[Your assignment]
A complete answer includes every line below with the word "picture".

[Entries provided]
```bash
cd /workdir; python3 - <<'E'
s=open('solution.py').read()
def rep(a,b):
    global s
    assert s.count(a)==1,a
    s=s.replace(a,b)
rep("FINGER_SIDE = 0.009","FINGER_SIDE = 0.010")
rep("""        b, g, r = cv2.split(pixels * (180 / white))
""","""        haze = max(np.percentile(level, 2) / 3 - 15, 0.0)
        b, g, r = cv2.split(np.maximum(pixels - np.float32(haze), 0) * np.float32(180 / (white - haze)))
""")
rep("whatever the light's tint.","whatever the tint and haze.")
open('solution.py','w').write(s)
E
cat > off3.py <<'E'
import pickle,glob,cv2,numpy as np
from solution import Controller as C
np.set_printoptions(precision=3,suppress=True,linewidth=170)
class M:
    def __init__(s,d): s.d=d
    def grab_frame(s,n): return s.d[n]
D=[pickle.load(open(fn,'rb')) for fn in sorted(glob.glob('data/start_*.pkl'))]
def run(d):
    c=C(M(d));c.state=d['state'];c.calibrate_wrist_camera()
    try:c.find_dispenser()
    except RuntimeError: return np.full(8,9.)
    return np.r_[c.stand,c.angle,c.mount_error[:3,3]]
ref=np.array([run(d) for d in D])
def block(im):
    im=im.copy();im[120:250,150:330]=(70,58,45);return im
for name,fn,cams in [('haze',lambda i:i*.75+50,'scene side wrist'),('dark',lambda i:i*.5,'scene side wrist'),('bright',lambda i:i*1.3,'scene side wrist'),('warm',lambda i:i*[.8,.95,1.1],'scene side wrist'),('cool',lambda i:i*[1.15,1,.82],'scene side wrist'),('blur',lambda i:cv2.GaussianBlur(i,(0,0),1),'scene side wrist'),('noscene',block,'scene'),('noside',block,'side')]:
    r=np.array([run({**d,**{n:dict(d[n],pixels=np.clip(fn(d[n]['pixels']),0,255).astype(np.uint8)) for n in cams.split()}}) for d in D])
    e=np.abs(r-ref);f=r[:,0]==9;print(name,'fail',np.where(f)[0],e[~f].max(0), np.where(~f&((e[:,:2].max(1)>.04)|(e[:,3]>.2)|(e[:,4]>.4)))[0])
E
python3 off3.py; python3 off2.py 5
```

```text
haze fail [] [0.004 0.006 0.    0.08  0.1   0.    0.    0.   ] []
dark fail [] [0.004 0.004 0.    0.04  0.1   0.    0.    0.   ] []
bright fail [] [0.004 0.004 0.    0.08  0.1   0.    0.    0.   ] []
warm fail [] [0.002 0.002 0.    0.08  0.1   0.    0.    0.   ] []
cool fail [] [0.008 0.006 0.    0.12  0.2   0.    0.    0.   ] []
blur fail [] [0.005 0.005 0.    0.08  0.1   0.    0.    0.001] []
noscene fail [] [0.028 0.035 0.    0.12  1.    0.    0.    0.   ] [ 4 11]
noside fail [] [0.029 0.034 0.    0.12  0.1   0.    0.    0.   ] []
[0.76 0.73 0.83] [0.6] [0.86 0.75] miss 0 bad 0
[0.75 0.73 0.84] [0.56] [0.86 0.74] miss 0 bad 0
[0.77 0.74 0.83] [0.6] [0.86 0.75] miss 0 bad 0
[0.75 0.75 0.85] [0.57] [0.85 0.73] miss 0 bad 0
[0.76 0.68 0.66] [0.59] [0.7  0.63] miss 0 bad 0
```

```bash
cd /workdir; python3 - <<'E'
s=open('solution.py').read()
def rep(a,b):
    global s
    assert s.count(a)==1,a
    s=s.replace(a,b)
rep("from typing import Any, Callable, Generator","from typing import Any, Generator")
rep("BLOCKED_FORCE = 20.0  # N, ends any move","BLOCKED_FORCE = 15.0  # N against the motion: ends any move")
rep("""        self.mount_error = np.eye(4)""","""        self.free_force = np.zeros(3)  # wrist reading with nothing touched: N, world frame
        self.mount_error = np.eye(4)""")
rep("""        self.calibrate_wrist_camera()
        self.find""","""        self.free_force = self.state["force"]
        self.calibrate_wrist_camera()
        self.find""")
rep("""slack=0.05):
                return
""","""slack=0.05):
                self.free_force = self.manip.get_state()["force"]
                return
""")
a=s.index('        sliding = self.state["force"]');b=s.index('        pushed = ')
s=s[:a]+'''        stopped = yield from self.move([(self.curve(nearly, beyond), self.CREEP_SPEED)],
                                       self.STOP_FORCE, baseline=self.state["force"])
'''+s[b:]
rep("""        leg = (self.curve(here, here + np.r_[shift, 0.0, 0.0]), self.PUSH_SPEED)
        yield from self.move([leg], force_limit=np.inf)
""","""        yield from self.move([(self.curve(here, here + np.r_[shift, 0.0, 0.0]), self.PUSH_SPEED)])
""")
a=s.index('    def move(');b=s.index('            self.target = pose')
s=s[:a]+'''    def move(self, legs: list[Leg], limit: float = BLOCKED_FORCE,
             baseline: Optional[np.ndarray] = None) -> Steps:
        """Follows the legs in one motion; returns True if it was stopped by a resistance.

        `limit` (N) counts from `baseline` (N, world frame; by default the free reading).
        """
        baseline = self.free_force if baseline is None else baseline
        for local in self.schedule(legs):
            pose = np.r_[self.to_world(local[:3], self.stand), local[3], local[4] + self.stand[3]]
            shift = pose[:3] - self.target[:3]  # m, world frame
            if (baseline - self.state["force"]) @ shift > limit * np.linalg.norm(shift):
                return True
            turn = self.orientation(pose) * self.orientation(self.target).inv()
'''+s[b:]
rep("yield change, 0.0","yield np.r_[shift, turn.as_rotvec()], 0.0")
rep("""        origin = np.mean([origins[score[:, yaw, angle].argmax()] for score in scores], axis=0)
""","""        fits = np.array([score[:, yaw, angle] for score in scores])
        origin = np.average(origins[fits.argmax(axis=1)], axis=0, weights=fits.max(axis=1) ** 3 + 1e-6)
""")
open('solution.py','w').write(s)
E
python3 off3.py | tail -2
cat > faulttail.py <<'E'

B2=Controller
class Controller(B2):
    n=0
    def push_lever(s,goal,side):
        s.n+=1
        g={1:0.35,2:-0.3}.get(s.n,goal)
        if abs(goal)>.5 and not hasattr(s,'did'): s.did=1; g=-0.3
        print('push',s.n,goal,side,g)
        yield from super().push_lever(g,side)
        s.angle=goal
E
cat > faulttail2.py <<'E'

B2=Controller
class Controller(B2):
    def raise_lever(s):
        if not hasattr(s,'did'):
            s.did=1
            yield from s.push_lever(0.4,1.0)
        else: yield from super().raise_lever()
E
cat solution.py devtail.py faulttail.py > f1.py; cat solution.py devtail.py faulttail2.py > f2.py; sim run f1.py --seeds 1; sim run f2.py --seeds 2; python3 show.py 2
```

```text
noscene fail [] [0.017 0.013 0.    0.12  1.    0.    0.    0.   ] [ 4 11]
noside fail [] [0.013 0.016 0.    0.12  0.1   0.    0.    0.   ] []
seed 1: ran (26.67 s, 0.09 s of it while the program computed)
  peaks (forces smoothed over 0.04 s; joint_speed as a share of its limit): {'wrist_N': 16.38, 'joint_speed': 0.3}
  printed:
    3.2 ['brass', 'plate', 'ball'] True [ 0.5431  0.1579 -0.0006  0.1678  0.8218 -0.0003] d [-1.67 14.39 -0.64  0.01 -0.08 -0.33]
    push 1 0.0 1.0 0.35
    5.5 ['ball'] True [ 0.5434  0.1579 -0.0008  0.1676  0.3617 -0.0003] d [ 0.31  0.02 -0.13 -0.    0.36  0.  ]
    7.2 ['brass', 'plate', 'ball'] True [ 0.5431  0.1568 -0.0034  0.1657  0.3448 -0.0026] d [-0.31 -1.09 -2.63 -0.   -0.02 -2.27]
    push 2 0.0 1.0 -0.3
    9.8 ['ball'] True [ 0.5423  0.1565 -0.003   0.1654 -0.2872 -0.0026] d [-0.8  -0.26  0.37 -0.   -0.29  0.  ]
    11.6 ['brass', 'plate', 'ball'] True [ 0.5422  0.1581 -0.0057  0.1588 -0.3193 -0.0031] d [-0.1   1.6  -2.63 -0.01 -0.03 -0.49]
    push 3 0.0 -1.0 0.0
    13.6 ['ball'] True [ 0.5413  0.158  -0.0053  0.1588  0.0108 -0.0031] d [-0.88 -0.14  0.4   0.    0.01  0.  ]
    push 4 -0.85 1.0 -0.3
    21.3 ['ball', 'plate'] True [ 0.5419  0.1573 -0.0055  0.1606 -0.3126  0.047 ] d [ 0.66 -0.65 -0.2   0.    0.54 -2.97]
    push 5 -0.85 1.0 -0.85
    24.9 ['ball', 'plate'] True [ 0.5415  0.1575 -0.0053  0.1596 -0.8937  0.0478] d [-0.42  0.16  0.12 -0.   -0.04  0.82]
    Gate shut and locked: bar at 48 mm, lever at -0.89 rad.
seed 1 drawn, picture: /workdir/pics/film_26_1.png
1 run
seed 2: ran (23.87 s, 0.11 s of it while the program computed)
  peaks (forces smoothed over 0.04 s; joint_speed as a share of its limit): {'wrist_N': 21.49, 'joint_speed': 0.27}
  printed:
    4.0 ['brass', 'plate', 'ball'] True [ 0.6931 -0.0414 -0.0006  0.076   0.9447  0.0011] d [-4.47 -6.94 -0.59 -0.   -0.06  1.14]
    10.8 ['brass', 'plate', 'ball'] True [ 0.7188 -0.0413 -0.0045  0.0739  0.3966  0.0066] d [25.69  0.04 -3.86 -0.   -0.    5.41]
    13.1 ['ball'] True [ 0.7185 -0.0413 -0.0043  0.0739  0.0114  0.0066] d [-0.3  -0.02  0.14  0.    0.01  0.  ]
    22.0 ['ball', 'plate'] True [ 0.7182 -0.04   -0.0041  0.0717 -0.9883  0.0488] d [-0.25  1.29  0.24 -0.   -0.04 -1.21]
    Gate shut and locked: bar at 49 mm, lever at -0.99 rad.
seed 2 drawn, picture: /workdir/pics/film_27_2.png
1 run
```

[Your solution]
seed 1 drawn, picture: /workdir/pics/film_26_1.png
seed 2 drawn, picture: /workdir/pics/film_27_2.png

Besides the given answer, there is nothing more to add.